As the size and complexity of systems increase, so does the software maintenance burden; the proposed framework will reduce the human burden associated with finding and patching vulnerabilities in systems with real-time and physical goals. We expect that the immediate beneficiaries will be numerous, including, for instance, government agencies, automotive and aerospace manufacturers, and tele-communications and energy providers.
Sponsored by:
The U.S. Navy

Lean and Efficient Software: Whole-Program Optimization of Executables
Modern software is typically produced using home-grown or third-party libraries and pre-existing components. Consequently, a finished executable often contains unneeded code, duplicate defensive checks, and extra layers of procedure calls. Such bloat contributes to excess memory footprint, slower performance, and security vulnerabilities (by hosting more return-oriented-programming gadgets an attacker can hijack).

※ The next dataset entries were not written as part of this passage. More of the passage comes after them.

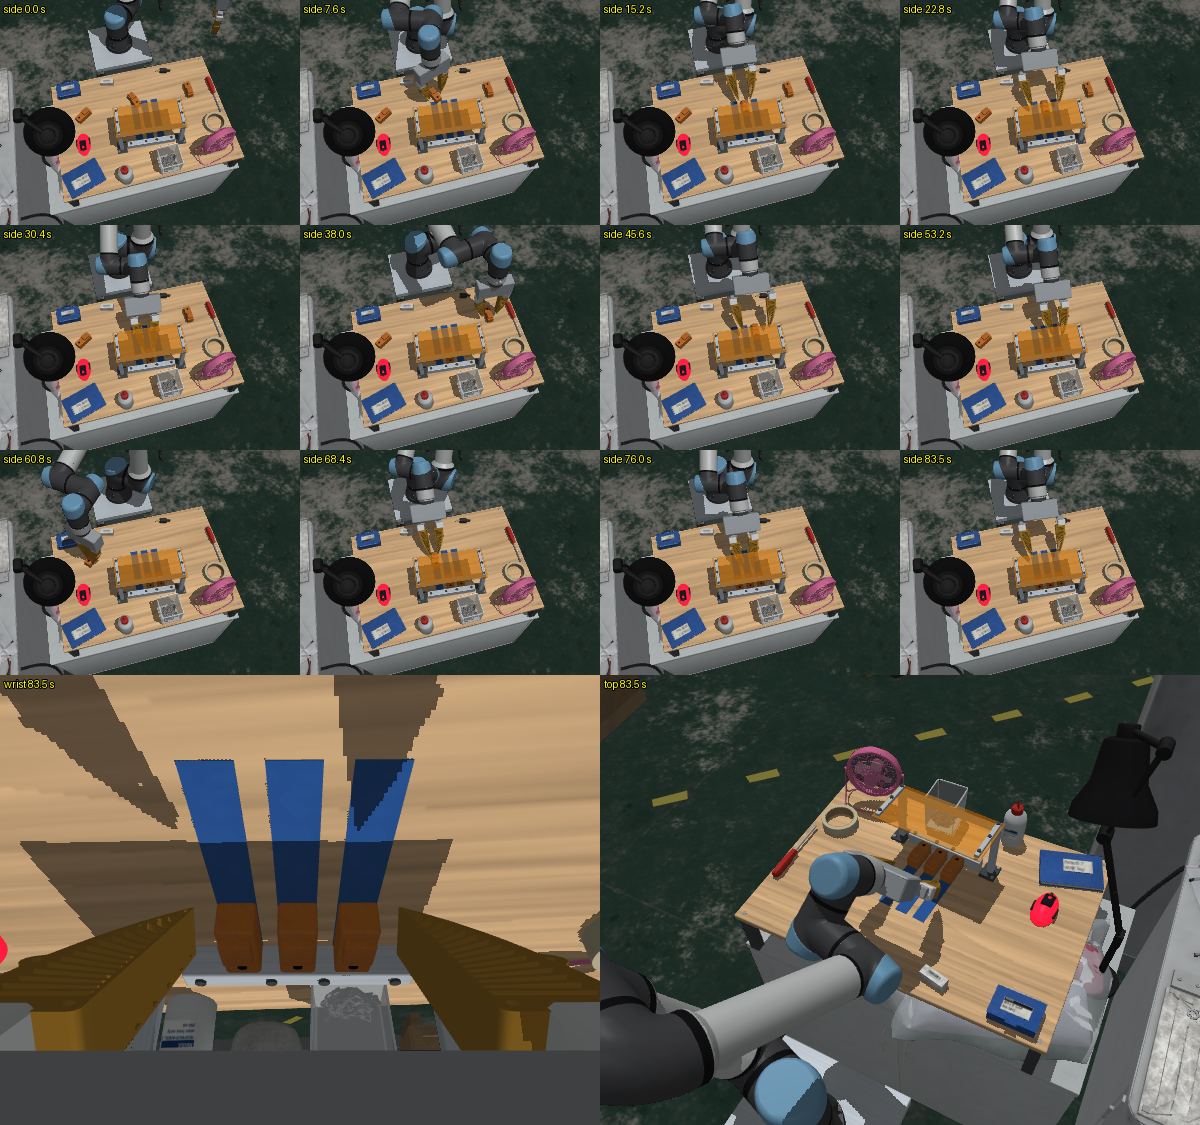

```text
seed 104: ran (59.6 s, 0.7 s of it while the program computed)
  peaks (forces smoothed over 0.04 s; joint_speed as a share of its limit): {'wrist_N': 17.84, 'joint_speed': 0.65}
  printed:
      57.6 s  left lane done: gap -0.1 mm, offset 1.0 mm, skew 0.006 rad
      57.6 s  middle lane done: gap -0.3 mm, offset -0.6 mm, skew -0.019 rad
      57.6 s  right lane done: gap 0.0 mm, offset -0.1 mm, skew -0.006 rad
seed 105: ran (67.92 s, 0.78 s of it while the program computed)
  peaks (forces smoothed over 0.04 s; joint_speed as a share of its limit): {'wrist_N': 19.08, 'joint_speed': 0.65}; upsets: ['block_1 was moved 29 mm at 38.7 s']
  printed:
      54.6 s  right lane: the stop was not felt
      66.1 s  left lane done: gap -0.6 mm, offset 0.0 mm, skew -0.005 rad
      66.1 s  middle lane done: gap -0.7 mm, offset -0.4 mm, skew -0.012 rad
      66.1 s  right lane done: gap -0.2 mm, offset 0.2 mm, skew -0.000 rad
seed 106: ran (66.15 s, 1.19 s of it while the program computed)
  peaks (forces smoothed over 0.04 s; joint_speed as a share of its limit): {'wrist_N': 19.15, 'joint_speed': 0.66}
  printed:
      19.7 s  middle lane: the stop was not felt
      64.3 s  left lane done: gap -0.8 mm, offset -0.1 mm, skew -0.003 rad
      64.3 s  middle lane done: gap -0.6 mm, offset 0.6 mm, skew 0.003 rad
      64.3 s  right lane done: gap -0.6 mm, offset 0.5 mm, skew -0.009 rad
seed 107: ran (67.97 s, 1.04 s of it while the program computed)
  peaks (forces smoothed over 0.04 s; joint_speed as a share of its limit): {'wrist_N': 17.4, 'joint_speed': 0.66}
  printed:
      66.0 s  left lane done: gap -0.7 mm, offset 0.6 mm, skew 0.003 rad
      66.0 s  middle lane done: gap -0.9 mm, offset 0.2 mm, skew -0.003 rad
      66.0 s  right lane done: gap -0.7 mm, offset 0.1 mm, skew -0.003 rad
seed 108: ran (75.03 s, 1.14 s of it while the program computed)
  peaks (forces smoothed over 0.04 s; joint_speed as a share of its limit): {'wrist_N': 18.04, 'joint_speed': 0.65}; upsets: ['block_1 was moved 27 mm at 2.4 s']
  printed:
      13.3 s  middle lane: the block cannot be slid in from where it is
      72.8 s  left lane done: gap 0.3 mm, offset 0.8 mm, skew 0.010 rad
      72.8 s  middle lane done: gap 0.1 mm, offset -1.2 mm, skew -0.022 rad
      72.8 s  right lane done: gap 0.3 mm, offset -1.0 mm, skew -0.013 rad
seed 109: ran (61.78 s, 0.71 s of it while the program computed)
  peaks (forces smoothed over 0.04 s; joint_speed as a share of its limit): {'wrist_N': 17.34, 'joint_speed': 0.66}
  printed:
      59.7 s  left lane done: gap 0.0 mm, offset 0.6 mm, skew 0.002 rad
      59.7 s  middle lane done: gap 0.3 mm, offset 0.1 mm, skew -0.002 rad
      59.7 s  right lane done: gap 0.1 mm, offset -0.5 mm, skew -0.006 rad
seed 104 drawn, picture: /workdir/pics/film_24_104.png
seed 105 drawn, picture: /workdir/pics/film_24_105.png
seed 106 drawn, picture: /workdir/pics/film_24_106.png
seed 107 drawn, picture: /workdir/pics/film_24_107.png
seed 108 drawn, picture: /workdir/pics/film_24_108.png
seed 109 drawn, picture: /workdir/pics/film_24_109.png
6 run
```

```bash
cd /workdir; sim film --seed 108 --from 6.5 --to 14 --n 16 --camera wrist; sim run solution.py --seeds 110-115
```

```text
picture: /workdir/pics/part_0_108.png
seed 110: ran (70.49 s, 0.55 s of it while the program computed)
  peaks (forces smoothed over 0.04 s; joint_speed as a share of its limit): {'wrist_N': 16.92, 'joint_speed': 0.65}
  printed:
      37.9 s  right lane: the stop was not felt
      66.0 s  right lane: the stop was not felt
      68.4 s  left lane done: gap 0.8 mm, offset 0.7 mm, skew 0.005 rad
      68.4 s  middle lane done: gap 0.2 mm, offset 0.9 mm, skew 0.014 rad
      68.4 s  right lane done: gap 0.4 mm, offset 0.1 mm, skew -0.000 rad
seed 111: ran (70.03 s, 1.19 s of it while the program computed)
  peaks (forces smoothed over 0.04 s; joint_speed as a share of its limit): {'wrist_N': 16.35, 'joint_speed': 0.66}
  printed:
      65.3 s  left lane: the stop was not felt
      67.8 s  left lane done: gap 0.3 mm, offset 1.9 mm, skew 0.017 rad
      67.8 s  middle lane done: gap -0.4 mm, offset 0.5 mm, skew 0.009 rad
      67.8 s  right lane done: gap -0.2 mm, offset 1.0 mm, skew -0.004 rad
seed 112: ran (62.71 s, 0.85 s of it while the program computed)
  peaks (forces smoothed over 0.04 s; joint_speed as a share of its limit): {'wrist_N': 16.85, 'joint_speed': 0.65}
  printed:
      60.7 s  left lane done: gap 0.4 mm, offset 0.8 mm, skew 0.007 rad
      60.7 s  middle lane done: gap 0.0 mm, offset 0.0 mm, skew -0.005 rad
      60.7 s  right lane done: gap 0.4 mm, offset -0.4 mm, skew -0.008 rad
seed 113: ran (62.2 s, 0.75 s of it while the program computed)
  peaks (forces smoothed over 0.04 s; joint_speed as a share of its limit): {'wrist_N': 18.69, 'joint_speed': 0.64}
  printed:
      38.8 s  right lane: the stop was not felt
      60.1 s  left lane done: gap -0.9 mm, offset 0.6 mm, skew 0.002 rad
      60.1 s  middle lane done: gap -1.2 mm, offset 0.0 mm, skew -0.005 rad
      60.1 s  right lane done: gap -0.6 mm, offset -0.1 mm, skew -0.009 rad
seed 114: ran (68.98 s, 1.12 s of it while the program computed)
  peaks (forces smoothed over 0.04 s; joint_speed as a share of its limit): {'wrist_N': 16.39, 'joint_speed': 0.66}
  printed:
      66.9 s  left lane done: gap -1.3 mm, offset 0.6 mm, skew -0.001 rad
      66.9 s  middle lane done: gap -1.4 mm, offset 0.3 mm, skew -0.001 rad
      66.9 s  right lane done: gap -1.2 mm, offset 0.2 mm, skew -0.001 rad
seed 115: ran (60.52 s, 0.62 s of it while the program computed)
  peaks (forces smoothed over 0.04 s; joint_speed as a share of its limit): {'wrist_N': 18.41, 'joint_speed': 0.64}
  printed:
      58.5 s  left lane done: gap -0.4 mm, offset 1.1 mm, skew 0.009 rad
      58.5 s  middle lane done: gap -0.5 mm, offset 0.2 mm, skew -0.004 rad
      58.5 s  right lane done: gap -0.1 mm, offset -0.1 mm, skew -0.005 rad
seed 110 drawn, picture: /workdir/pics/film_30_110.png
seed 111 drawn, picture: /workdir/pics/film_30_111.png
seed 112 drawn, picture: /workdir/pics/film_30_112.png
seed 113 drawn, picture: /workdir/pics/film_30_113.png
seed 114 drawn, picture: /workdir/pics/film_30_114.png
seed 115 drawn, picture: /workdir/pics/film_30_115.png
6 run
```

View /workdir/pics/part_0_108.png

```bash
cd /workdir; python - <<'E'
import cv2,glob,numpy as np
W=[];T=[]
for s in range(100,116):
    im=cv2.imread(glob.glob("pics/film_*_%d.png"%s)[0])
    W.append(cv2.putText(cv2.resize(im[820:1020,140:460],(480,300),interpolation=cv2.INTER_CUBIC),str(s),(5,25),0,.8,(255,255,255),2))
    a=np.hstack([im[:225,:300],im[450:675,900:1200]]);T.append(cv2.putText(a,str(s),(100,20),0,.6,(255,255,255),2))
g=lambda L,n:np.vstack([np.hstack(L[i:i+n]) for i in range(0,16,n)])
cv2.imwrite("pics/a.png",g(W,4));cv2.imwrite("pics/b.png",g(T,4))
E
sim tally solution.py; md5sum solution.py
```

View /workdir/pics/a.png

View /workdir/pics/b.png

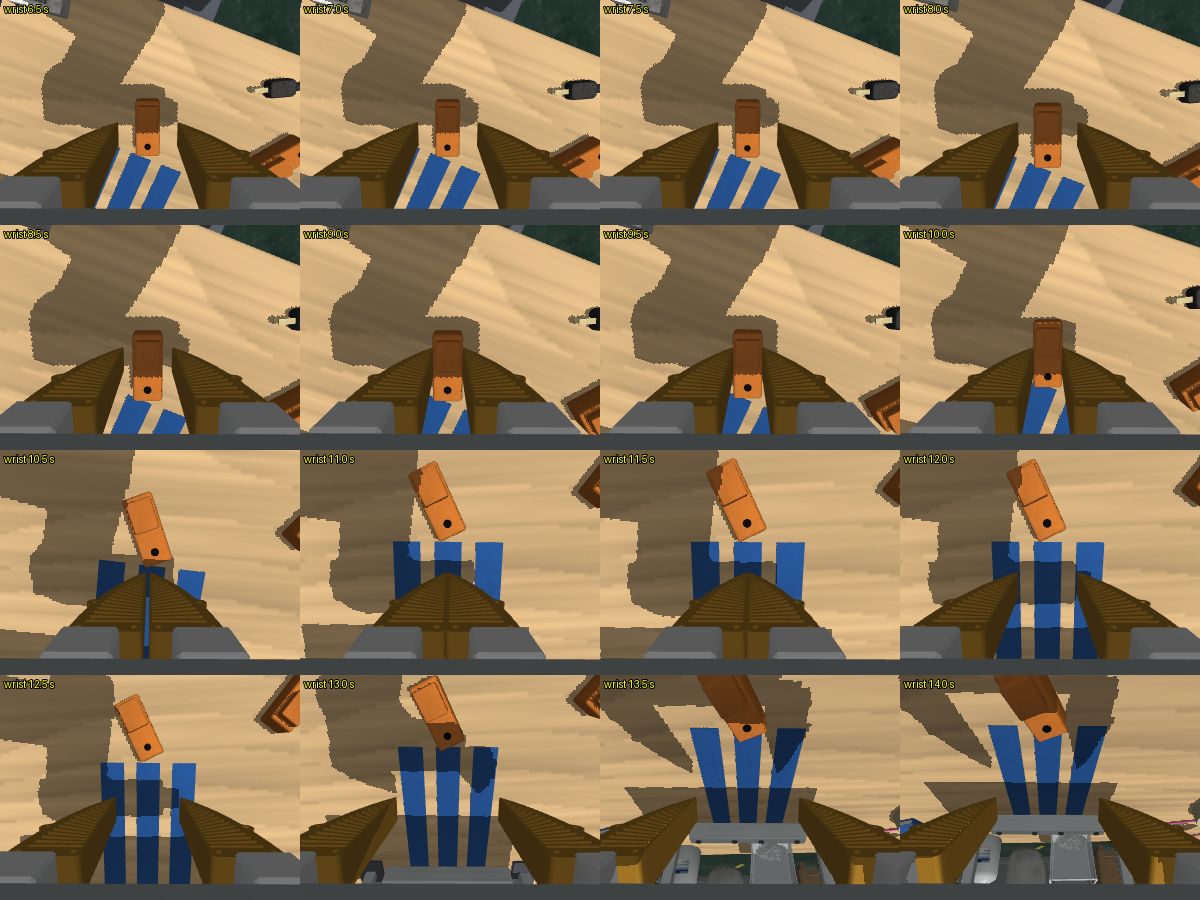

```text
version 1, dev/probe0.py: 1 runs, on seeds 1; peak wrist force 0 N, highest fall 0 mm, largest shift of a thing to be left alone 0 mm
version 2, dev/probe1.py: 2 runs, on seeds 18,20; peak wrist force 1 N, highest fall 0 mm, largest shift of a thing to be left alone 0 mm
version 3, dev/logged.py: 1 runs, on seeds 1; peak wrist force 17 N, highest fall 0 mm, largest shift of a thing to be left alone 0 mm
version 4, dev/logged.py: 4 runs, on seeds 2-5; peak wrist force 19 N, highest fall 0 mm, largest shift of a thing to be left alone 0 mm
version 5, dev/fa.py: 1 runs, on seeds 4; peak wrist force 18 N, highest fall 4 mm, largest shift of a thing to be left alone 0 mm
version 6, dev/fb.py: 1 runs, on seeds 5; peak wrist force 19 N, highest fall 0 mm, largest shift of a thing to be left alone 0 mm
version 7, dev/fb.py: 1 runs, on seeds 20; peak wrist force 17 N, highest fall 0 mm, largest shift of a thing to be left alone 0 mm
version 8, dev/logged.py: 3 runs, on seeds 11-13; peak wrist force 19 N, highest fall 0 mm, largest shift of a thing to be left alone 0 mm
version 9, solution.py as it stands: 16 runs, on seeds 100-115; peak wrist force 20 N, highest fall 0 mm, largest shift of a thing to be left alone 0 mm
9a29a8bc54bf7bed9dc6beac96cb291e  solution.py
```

The Layer Collapsing project is devising and prototyping techniques to substantially improve the performance, size, and robustness of binary executables. We are using static and dynamic binary program analysis techniques to perform whole-program optimization directly on compiled programs: specializing library subroutines, removing redundant argument checking and interface layers, eliminating dead code, and improving computational efficiency. A tool that successfully implements this goal will dramatically improve the way software is developed and deployed, providing new optimizations available late in the development process or even by the end user.
Sponsored by:
The U.S. Office of Naval Research (ONR)

Virtual Trusted Platform Module
Trusted Platform Module (TPM) devices provide the core root of trust for modern computer systems. These devices are used for secure, trusted, and measured boot approaches as well as to secure data for user applications such as Microsoft's Bitlocker technology. However, more and more systems are now virtualized in the cloud. Currently, hypervisor technologies either do not provide guests with the needed TPM functionality, or provide a limited and insecure virtual TPM approach. GrammaTech proposes the development of a secured virtual TPM server technology, which can be leveraged by all hypervisor systems to provide guests with virtual TPM instances. The approach will leverage hardware-enforced isolation mechanisms and the physical TPM of the system to ensure guests have exclusive access to an assigned virtual TPM. In addition, by creating an interface for QEMU, many common hypervisors will be immediately able to leverage the technology. During this development, GrammaTech will be seeking to combine this technology with both existing hypervisors and GrammaTech's own secure hypervisor technology. Our approach has the advantage of the flexibility to be applied anywhere, while providing a new level of security to the virtual TPM.
GrammaTech will provide a virtual TPM server technology be added to most virtualization systems. The benefits of our approach are adaptability and security. The developed technology will be applied to both existing hypervisor solutions and GrammaTech's secure hypervisor solution, to provide additional security capabilities to guests of cloud systems. This will enable new security measures to be taken to protect guest systems, including secure boot and measured root of trust for users of cloud technology.